With the Supreme Court’s ruling in Massachusetts v. Environmental Protection Agency, the stage was set for the EPA to rule on CO2. All that was required was a finding by the EPA that CO2 and other greenhouse gasses (GHG), such as Methane, were a threat to health and were a public danger.
With an Endangerment Finding, the EPA would be at liberty to establish regulations controlling CO2, Methane and other GHG.
It made no difference that CO2 was a critical ingredient in life itself.
The EPA used the science as defined by the UN and its International Panel on Climate Change (IPCC) as the foundation for its Endangerment Finding. Whether the UN and the IPCC were the purveyors of good science made no difference. The EPA made its Endangerment Finding in December 2009, after which it had the authority to regulate CO2 and Methane under the Clean Air Act.
The ruling has been challenged in court, but there is an underlying problem with any challenge, no matter how strong the argument and no matter how powerful the science.
As reported in the news last week, “a three-judge panel of the U.S. Court of Appeals in Washington DC ruled that the EPA’s interpretation of the Clean Air Act was ‘unambiguously correct’ and that the opponents don’t have the legal right to challenge the so-called timing and tailoring rules.”
The Court ruled that, “the agency had ‘substantial record evidence’ that greenhouse gasses probably caused the climate to warm over the last several decades.”
And this is at the heart of why the courts will not overturn the EPA.
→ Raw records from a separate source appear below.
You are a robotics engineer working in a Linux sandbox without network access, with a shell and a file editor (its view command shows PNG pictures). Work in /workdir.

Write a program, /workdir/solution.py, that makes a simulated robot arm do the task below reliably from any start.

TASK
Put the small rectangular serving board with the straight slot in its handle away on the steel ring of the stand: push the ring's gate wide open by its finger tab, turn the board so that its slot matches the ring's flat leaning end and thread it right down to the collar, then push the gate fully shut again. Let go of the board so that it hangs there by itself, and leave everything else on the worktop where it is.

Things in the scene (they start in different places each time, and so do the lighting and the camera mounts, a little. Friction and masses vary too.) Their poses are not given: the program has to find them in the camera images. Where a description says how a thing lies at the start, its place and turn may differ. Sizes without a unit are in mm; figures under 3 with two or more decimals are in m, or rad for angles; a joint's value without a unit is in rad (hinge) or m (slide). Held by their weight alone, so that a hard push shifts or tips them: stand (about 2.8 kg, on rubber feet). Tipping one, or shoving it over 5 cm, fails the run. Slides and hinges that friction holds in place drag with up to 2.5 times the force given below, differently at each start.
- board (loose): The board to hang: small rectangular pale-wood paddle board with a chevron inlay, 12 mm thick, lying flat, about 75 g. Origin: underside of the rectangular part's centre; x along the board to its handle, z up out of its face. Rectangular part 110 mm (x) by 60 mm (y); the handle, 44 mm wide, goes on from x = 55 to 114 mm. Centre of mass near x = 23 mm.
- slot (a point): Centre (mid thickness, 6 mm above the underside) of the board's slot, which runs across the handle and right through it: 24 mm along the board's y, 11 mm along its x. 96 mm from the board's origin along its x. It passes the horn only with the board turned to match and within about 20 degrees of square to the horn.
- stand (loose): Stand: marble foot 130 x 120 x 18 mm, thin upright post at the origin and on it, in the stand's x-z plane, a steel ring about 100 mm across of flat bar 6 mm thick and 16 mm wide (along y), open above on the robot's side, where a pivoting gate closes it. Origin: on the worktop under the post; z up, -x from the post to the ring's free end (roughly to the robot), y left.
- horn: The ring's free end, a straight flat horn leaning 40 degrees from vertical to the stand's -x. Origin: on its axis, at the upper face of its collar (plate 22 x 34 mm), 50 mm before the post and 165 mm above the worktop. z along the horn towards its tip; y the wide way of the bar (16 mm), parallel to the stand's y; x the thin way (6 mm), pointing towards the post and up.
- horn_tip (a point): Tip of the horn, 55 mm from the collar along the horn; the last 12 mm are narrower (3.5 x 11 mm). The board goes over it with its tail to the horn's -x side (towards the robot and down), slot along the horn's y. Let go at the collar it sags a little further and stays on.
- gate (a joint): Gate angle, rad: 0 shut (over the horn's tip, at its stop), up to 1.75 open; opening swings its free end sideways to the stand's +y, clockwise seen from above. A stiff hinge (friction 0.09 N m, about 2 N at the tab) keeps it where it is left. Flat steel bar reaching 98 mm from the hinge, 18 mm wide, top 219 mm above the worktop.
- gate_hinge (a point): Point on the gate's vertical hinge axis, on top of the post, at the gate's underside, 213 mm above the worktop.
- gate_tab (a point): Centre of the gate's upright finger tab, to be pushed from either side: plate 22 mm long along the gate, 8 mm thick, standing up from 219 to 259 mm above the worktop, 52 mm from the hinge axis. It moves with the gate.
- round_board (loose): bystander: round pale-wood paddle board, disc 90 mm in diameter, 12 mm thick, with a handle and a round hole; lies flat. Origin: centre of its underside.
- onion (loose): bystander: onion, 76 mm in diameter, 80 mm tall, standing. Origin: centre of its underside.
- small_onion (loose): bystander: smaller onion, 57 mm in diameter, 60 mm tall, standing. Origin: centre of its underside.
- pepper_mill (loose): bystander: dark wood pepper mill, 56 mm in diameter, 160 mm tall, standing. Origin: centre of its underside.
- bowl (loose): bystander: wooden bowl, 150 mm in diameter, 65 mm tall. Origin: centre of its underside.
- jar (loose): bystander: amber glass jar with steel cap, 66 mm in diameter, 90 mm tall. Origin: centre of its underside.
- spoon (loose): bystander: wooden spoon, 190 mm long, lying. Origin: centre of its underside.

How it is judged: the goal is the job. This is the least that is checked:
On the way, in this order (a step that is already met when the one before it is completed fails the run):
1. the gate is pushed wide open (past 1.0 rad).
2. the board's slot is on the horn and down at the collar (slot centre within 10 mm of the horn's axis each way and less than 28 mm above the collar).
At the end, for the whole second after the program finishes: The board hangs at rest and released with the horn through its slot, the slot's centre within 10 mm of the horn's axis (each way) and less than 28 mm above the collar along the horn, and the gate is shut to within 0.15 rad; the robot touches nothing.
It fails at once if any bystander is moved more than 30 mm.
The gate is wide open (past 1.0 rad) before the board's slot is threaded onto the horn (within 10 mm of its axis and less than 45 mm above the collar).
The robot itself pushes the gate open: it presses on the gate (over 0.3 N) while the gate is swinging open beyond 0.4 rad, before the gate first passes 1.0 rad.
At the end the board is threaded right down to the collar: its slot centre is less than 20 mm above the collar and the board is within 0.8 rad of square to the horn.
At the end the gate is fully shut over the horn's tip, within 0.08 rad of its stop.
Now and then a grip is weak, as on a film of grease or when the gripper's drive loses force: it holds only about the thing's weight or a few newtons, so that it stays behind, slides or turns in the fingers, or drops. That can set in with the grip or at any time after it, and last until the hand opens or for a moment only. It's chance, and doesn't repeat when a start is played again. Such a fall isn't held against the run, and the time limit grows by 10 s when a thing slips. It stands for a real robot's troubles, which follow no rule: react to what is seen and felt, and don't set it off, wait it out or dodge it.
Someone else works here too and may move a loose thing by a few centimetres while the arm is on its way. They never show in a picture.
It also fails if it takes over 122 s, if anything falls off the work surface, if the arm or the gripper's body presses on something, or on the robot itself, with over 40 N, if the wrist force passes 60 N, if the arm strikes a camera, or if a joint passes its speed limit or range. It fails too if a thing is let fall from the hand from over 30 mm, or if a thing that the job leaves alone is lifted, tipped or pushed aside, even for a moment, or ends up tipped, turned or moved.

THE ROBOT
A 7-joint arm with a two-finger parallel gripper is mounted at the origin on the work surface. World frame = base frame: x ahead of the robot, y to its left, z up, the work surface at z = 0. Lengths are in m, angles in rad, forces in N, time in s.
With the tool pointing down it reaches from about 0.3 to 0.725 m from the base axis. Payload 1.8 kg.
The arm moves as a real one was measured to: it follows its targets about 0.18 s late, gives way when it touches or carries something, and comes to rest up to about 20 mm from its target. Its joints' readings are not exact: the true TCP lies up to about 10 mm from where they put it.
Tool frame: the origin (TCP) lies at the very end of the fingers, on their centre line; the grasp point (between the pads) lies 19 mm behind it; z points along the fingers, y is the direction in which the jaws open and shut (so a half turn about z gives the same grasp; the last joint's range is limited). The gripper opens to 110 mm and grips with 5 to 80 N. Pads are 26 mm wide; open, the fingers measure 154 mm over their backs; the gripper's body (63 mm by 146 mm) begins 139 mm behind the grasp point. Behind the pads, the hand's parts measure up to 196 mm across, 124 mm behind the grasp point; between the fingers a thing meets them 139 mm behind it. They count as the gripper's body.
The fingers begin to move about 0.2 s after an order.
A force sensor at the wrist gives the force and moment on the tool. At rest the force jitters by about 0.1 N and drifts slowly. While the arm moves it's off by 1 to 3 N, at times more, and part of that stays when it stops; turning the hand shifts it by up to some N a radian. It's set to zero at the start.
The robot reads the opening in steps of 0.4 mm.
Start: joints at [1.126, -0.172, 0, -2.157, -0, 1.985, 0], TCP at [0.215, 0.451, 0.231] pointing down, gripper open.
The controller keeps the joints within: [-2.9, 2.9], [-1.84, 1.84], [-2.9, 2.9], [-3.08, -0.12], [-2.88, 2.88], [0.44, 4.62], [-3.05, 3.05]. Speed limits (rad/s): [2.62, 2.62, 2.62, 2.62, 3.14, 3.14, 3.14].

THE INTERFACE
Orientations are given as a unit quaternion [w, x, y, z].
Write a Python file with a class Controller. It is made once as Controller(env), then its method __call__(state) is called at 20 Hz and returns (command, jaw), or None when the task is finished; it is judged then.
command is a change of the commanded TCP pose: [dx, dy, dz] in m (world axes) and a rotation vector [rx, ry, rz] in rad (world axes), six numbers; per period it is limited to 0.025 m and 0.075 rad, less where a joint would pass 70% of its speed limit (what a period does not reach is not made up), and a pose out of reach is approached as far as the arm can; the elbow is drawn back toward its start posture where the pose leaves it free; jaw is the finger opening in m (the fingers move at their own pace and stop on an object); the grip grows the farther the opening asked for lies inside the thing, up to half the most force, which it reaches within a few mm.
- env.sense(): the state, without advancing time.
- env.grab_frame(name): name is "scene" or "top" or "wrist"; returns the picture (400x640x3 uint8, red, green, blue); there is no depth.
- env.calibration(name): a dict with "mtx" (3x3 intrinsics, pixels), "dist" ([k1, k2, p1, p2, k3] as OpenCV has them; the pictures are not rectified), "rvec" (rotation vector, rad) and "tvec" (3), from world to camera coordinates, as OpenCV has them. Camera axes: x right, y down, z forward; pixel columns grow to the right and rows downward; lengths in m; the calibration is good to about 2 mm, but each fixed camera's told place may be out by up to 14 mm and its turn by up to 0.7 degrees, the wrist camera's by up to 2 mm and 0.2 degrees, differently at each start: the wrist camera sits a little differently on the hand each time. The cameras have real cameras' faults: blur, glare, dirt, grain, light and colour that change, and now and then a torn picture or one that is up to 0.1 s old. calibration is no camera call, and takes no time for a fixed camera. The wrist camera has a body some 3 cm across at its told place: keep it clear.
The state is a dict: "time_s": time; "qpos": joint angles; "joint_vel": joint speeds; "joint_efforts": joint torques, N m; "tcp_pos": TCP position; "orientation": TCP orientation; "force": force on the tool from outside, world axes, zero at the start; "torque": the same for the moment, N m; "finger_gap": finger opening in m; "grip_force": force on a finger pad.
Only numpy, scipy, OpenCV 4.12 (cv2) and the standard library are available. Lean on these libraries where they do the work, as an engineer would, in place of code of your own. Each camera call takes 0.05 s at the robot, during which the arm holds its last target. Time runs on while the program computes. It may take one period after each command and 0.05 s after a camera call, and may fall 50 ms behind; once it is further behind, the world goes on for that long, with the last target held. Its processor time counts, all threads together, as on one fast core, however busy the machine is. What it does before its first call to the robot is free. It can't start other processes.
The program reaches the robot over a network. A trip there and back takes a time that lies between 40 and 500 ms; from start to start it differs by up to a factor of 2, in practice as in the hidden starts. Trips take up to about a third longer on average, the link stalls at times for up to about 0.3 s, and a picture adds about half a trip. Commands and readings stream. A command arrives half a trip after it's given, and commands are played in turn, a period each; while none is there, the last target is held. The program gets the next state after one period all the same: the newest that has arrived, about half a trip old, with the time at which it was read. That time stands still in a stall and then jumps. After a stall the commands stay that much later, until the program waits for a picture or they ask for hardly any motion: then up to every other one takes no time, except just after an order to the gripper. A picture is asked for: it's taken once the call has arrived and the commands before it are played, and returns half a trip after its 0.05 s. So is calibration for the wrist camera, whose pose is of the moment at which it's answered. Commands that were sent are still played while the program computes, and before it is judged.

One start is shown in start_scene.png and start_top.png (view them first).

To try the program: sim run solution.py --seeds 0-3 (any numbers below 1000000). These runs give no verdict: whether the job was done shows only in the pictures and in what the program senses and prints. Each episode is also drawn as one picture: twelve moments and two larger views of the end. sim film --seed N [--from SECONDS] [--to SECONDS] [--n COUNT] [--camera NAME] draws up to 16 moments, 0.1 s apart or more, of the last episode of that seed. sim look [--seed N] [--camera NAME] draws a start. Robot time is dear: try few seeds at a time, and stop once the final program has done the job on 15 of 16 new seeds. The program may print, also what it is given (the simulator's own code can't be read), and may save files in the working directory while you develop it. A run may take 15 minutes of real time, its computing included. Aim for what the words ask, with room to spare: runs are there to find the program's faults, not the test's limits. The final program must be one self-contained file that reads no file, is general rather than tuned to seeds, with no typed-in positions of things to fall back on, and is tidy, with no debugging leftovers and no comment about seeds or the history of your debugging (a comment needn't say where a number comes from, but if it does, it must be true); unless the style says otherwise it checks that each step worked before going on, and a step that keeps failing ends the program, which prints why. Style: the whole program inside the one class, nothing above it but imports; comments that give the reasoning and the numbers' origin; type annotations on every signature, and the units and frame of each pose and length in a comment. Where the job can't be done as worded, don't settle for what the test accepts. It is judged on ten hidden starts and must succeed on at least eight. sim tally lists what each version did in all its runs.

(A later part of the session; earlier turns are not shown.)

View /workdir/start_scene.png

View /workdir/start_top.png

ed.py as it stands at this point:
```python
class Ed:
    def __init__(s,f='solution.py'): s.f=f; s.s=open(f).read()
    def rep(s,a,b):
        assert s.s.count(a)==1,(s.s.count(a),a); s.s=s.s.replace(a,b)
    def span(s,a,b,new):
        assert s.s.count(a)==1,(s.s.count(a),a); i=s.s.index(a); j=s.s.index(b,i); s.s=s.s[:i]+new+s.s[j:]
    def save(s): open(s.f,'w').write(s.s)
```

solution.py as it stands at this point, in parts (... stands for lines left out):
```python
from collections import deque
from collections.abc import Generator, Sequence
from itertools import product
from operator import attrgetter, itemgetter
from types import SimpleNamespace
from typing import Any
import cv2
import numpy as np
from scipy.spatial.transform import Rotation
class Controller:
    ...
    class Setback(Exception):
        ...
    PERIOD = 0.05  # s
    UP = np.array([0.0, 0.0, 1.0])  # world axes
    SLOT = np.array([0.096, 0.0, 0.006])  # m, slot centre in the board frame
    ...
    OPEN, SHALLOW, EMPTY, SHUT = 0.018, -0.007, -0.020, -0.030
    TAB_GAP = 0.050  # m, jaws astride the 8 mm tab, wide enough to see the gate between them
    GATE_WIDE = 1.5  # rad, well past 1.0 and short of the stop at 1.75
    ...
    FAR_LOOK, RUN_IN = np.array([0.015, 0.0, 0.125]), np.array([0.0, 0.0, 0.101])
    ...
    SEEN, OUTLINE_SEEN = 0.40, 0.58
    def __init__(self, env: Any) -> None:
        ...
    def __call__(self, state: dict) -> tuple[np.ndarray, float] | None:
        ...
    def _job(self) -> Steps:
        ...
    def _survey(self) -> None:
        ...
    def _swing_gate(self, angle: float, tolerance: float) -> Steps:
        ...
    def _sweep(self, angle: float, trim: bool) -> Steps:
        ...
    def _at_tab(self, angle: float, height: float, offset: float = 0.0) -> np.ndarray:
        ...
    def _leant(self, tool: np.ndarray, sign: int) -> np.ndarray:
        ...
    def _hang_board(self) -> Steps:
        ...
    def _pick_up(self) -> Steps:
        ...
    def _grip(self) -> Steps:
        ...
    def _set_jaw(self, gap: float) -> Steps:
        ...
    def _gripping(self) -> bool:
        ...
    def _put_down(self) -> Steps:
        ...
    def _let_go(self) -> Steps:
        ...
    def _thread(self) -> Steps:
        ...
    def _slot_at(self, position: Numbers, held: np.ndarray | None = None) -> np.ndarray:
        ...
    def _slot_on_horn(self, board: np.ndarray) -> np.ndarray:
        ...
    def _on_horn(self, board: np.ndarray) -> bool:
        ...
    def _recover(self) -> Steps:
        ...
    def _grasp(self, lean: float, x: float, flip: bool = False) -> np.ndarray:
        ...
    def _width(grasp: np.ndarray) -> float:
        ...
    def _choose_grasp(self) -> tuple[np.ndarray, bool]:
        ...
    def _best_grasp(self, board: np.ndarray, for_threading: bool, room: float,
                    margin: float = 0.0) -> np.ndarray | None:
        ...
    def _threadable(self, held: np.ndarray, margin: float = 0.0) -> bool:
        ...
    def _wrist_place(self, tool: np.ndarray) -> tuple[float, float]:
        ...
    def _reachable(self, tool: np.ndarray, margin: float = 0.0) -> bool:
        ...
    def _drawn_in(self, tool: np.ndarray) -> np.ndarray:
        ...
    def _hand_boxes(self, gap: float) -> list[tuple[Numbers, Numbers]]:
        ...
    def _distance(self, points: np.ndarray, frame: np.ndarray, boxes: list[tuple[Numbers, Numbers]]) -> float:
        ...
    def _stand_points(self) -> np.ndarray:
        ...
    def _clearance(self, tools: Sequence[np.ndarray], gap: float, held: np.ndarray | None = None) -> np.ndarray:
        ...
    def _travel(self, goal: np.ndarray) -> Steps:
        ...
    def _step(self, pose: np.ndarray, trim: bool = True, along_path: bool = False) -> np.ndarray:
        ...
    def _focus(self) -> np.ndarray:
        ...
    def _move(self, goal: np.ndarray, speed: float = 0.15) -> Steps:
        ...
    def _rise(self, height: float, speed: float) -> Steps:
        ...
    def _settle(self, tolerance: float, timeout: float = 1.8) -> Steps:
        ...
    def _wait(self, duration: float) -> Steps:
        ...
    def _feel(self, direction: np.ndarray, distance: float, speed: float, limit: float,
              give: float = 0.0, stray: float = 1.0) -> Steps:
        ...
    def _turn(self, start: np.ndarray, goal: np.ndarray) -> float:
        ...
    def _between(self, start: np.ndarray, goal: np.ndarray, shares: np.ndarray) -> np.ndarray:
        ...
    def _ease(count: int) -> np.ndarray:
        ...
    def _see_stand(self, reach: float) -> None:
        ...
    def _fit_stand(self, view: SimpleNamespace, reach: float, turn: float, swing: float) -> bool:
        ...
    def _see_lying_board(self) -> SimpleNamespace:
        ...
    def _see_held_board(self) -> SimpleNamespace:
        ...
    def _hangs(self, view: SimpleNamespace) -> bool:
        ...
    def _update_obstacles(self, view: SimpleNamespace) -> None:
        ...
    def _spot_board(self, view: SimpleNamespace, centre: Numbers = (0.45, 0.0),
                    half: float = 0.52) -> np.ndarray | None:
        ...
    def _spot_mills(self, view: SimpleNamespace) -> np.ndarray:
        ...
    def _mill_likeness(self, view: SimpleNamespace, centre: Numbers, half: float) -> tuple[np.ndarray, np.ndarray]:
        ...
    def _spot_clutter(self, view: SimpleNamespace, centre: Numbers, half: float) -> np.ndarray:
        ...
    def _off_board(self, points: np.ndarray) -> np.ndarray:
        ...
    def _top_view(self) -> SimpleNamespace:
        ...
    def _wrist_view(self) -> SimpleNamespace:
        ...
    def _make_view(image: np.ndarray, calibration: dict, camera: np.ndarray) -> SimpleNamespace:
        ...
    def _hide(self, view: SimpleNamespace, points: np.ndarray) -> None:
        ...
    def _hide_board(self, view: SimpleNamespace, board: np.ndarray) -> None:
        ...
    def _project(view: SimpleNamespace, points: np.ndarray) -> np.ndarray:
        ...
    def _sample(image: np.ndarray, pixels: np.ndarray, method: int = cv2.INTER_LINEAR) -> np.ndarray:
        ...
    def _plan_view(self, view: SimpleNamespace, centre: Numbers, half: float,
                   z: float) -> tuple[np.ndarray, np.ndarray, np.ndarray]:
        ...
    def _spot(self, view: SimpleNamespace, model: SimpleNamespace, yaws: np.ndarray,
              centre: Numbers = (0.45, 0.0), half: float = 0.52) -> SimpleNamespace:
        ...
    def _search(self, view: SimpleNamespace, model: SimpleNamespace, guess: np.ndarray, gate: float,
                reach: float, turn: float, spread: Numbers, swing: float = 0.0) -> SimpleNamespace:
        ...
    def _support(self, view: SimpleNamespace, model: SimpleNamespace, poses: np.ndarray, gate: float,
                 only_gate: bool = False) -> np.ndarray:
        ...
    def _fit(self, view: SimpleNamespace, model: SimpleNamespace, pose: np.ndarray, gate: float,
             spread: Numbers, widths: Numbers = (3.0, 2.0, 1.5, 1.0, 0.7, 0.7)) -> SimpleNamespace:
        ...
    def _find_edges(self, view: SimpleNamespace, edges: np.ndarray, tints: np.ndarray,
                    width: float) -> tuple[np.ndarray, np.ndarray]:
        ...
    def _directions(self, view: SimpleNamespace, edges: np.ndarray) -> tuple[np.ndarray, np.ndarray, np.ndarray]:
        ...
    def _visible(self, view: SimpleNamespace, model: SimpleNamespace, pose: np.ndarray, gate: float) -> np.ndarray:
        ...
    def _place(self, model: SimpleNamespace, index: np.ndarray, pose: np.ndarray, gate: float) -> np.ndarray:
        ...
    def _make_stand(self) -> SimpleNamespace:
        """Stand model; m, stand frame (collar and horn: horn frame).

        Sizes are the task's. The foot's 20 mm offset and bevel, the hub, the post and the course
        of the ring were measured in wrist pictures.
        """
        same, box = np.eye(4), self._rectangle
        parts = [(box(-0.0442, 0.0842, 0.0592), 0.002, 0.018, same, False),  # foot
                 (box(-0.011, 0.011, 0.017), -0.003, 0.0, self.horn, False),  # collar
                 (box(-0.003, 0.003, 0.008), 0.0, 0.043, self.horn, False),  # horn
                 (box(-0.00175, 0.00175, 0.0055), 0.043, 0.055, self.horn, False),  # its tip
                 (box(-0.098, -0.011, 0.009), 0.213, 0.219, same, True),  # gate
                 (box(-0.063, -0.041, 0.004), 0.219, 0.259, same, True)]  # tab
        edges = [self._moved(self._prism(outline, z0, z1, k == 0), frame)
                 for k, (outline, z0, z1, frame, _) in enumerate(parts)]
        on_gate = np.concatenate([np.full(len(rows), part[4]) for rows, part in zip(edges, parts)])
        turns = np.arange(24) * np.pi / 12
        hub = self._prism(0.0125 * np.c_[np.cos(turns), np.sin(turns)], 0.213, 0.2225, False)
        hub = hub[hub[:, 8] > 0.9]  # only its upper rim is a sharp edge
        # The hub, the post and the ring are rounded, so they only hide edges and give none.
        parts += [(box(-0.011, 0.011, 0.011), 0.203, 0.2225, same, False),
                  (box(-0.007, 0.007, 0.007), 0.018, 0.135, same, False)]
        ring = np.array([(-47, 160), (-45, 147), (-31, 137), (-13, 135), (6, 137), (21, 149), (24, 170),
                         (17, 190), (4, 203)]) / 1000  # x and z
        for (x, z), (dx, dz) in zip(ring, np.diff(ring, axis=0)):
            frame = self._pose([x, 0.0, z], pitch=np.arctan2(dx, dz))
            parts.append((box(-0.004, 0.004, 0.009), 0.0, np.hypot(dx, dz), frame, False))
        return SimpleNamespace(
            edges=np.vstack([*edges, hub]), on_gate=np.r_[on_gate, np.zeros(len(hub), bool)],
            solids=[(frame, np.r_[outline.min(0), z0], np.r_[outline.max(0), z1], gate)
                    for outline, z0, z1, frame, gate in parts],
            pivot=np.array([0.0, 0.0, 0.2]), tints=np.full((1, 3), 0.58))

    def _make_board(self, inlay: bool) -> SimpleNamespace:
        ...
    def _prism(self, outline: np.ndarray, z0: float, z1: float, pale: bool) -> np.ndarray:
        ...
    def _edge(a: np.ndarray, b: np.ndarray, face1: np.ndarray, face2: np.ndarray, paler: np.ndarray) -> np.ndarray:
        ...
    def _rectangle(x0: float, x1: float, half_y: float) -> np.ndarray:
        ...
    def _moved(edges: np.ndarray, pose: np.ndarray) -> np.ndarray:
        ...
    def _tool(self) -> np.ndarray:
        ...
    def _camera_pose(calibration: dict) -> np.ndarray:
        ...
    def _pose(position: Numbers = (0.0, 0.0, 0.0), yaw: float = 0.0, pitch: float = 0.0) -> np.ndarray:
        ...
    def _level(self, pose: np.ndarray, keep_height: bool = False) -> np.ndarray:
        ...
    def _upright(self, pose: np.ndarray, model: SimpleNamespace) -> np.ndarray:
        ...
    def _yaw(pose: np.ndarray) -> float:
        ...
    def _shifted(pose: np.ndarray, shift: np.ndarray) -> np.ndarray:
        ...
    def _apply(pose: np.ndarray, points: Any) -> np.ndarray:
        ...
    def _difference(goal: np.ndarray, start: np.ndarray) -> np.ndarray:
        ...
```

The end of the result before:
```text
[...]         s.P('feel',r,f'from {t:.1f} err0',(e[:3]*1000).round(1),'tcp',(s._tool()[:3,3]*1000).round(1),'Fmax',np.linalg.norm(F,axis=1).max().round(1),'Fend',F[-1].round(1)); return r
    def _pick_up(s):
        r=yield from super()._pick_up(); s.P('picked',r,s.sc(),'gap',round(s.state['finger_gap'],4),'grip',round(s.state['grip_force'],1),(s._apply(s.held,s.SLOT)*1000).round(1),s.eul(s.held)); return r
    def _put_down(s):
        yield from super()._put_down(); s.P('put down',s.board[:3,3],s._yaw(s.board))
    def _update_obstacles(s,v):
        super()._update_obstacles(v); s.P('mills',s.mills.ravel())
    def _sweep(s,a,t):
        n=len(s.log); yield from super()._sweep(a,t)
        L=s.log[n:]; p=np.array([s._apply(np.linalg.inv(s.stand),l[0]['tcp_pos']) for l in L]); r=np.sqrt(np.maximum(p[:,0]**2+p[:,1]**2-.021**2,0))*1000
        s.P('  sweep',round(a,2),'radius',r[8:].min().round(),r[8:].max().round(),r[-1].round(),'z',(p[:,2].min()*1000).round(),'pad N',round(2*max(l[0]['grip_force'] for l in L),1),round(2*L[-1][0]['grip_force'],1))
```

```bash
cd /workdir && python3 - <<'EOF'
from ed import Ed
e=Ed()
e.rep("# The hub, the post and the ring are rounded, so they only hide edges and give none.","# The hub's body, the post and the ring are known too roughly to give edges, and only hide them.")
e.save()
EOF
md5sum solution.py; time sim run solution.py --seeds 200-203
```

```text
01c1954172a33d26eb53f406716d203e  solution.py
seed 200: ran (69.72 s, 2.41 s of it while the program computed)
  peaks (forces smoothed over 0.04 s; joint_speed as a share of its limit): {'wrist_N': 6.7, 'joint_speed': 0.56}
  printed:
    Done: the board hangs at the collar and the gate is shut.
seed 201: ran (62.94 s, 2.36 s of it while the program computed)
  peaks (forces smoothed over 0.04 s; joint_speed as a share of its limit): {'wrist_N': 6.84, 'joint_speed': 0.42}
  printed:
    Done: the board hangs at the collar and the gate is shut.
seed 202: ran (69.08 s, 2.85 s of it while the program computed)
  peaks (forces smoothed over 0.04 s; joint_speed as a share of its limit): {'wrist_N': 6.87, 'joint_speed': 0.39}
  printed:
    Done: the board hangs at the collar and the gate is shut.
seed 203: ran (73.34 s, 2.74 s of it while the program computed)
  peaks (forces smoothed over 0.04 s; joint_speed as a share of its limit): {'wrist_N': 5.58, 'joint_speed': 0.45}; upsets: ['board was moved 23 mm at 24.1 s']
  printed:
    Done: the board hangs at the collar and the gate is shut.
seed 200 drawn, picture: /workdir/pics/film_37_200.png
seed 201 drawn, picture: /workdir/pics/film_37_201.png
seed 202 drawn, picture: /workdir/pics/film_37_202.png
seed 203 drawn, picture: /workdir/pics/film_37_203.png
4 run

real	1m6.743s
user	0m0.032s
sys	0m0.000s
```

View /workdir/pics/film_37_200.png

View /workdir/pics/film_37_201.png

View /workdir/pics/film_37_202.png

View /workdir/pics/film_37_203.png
The three judge panel of the U.S. Court of Appeals in Washington, DC said, “In the end, petitioners are asking us to re-weigh the scientific evidence before EPA and reach our own conclusion. This is not our role.”
The courts will not attempt to decide the science.
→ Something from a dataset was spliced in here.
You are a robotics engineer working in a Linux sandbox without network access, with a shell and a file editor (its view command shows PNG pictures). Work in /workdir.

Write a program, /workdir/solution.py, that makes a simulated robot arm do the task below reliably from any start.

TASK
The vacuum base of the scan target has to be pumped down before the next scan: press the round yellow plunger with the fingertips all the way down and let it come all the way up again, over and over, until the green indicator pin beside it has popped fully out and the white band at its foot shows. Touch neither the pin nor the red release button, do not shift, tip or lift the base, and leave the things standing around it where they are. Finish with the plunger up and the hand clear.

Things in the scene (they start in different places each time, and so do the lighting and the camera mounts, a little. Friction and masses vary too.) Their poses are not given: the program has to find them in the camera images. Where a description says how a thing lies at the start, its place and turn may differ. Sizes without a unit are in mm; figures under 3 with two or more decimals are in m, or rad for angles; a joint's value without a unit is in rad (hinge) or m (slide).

This means that the EPA can continue regulating GHG unless the EPA overturns its Endangerment Finding or that Congress, with the President’s signature, establishes that CO2 is not to be regulated under the Clean Air Act.
It’s doubtful the Supreme Court will even hear the case that was ruled on by the Court of Appeals. After all, the Supreme Court has already ruled that the EPA had the authority to regulate GHG, once it issued the Endangerment Finding.
What remains is an issue that has the potential to prevent the United States from becoming energy independent.
First, the EPA has killed the use of coal. No new coal-fired plants can be built under its regulations controlling CO2 emissions without carbon capture and sequestration.
Second, the EPA has proven to be antagonistic towards fracking, and has raised the specter that Methane, i.e., natural gas, emissions from wells are a problem.
Third, CO2 emissions from natural gas NGCC power plants are just barely above the CO2 emission limits established by the EPA. They can be easily adjusted to restrict the use of natural gas without carbon capture and sequestration.
Fourth, Europe and California have championed regulating CO2 emissions from automobiles.
Fifth, oil from Canadian tar-sands produces more CO2 emissions than oil produced by traditional means. The use of Canadian oil could be threatened.
While cap and trade may have died in Congress, the EPA is achieving most of what the cap and trade legislation intended.
Global warming is an energy issue because of the EPA’s Endangerment Finding.
Having the EPA overturn its Endangerment Finding or getting Congress, with the President’s signature on the legislation, to establish that CO2 is not to be regulated under the Clean Air Act are daunting tasks, and if efforts are not successful, the United States economy will have to continue to struggle under these crippling CO2 regulations.